Elsewhere, standout moments abound, including  the glacial, Asphyx chugging that bookends “Mantra of Madness," an otherwise blindingly fast deathgrind ripper: 

Among myriad highlights sits the moody and disorienting sway of “Fear is a Fossil," it’s power in the various ways to interpret the oldest and most deeply held of human insecurities. Barely eclipsing the minute mark is “Polluted Paradise," a Bannon showcase if there ever was one. He’s rarely sounded as feral as he does here and, after the midpoint relents for a merciful moment, it devolves into utterly tortured guitar squeals and Morbid Angel-worthy histrionics.

In what feels longer than it’s 40-yard dash runtime, the blast beats are at last vanquished, a final single note suffocating all that dares remain. A litany of projects these artists have been involved in have been ferocious, but this song exists in the rarified air of their classics. They manage to capture the harrowing sound of a life extinguished… the final wheeze in the throes of death. Absolutely vile in the best way possible.

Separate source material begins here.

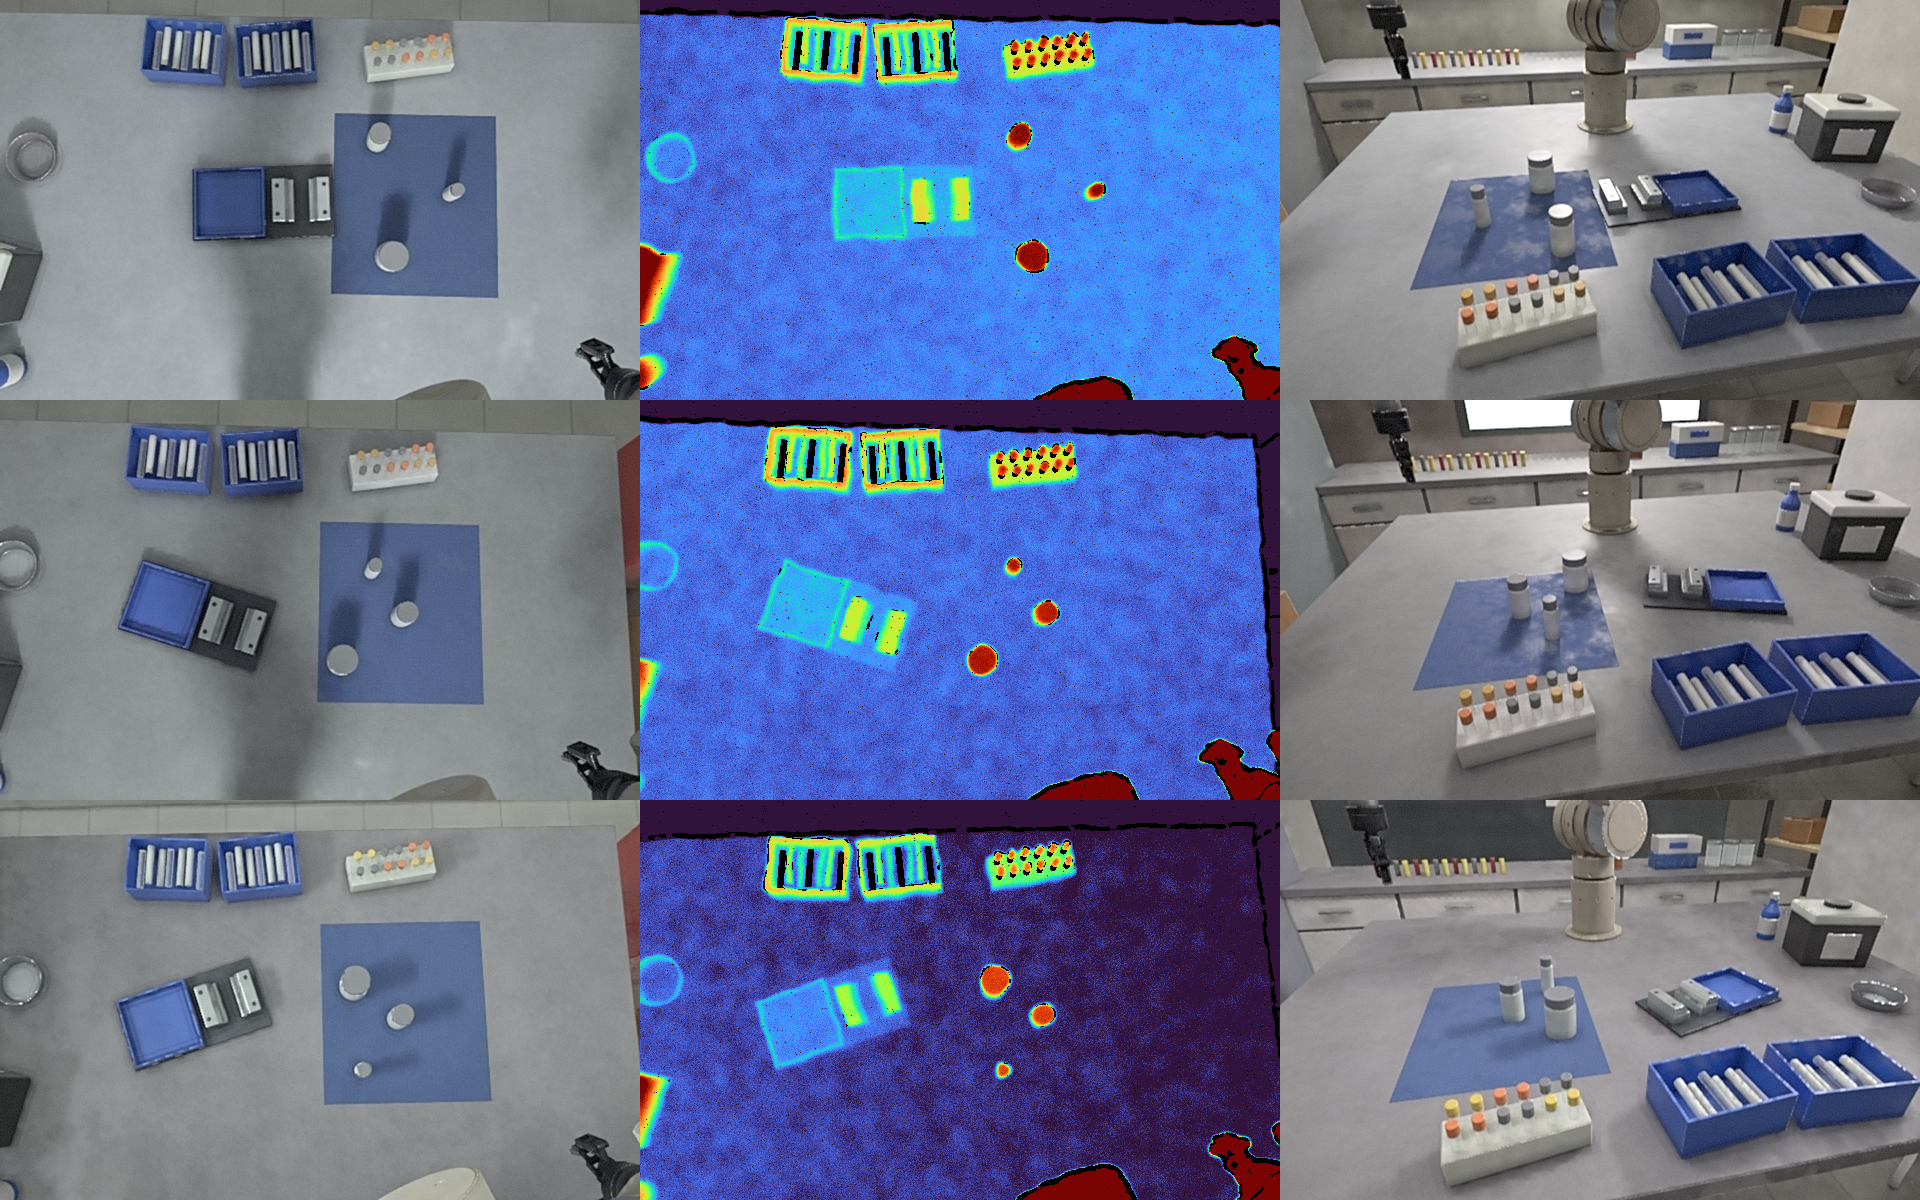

“Blood Blossom” is a not so subtle reminder that the hardcore through line is inescapable and strong with this bunch. As expected, Kurt Ballou lends the ear of expertise to the proceedings, allowing space in an otherwise breathless half hour. 

“Intimate Inferno” into “Return to Zero” is an equally exhilarating run. The former’s black metal tremolo runs and impossibly deep bellows feel summoned from the sky or, perhaps more fittingly, conjured from cryptic and mossy depths. The latter is a towering and monolithic epic in miniature, running on intimidating and exhausting call and response vocals for the duration. Each lyrical punch of “return to zero…” feels like a stabbing punctuation to one of their more brutal moments.

The closing title track is, for me, the album’s bespoiled and crown jewel. At four minutes, it vacillates between a slow burn and blackened grind that’d sit well with fans of Full of Hell.

Repeated seemingly ad infinitum is “shadows will one day come for you...” and, when we’re at last gifted a heart wrenching guitar passage that recalls Carcass’s Heartwork, it’s an enthralling way to conjure said shadows.